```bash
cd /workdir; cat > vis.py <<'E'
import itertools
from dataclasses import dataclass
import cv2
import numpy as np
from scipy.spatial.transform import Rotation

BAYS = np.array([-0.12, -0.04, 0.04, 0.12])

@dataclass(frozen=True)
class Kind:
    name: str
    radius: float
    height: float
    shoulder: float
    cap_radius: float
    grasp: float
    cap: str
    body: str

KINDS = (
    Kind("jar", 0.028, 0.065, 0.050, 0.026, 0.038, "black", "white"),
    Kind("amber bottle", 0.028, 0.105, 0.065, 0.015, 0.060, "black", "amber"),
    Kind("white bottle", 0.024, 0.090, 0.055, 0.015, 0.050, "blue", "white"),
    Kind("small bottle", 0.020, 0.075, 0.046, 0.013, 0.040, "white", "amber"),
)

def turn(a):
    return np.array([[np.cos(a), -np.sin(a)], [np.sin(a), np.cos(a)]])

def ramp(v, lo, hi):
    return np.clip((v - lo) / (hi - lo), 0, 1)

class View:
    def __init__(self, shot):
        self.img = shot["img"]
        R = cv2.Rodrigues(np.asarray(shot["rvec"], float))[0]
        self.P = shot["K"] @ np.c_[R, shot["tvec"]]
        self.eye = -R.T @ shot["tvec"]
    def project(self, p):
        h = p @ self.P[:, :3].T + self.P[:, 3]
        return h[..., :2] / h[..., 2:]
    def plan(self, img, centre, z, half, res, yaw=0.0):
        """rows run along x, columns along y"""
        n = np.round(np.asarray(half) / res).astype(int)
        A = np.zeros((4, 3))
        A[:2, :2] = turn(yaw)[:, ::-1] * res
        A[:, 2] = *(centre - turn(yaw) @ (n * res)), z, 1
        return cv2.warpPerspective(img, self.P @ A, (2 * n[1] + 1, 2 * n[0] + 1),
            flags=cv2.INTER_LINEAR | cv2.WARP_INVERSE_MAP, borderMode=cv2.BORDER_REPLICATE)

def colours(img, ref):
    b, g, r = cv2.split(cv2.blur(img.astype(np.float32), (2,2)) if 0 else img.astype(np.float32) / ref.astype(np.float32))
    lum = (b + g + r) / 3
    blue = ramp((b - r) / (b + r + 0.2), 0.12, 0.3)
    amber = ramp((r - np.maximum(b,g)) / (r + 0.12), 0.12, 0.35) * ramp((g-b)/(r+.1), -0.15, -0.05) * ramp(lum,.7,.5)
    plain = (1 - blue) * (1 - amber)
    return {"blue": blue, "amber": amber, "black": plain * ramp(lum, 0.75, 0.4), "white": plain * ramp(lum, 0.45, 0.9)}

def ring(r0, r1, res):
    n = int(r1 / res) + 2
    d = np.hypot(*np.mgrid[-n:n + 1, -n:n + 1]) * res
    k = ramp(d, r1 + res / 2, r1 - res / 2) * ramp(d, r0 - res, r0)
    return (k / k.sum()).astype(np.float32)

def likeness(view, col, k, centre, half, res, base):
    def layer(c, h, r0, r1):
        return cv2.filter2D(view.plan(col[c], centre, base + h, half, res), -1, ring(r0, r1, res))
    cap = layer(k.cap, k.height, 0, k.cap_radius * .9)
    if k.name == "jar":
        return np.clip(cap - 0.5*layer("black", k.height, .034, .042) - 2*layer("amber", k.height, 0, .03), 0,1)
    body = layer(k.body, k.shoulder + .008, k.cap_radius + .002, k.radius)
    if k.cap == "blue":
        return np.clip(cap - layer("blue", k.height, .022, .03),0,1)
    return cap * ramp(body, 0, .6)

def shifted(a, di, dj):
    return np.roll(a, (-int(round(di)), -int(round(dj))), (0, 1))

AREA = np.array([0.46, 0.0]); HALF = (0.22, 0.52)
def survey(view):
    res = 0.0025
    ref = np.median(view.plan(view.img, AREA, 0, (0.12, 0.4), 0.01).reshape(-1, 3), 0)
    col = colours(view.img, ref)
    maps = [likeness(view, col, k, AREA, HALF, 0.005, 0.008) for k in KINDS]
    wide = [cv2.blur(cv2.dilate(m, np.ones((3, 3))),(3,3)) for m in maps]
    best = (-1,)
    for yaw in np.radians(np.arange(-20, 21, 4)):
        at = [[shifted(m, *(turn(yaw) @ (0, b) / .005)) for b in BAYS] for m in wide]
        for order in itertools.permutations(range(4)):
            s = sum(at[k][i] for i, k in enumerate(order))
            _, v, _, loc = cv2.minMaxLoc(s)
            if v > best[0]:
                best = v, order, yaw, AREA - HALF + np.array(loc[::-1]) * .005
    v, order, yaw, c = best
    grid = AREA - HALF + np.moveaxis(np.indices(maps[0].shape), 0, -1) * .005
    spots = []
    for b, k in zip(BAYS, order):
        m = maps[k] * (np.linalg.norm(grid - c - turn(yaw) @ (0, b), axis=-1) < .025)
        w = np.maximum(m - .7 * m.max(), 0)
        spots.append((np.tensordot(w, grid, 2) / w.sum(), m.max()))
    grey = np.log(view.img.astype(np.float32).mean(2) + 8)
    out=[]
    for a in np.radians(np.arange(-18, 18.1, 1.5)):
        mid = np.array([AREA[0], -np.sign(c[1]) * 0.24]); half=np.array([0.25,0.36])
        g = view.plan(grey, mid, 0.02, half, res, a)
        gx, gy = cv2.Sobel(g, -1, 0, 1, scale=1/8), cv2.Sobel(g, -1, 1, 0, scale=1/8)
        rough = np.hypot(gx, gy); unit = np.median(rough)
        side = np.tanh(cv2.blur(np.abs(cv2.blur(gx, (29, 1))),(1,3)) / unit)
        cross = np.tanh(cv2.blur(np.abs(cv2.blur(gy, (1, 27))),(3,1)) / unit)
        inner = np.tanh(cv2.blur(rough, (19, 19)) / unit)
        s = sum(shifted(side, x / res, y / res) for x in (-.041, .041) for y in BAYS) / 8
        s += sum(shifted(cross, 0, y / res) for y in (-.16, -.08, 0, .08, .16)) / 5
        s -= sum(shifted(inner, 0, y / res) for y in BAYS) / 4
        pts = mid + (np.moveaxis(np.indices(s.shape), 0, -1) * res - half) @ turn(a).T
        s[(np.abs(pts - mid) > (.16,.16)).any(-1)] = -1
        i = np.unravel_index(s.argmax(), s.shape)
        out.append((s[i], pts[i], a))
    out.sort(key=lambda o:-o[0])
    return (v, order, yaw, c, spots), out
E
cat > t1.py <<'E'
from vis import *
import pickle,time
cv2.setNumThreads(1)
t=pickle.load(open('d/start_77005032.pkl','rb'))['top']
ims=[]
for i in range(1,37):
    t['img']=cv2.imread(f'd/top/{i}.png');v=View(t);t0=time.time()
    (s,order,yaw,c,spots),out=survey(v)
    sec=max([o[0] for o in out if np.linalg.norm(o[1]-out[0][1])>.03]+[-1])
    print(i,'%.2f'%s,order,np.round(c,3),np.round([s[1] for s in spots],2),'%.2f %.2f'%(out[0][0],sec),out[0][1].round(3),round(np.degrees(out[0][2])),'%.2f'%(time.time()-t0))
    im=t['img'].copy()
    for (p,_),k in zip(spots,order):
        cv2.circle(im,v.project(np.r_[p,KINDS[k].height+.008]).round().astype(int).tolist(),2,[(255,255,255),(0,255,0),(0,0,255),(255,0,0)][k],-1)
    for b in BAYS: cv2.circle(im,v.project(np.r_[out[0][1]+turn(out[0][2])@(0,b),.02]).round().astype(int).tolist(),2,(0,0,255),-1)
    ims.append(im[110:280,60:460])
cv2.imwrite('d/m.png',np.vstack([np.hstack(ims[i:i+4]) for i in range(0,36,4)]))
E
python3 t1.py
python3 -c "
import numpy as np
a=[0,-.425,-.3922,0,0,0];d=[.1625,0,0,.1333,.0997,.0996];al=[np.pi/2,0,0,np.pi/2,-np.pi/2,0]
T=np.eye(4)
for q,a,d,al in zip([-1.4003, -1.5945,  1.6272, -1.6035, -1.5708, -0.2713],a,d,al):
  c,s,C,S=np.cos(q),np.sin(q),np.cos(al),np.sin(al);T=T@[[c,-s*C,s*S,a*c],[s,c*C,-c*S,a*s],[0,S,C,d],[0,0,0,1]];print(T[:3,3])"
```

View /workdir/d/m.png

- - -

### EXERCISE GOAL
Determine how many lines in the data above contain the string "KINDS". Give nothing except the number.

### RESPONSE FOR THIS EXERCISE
3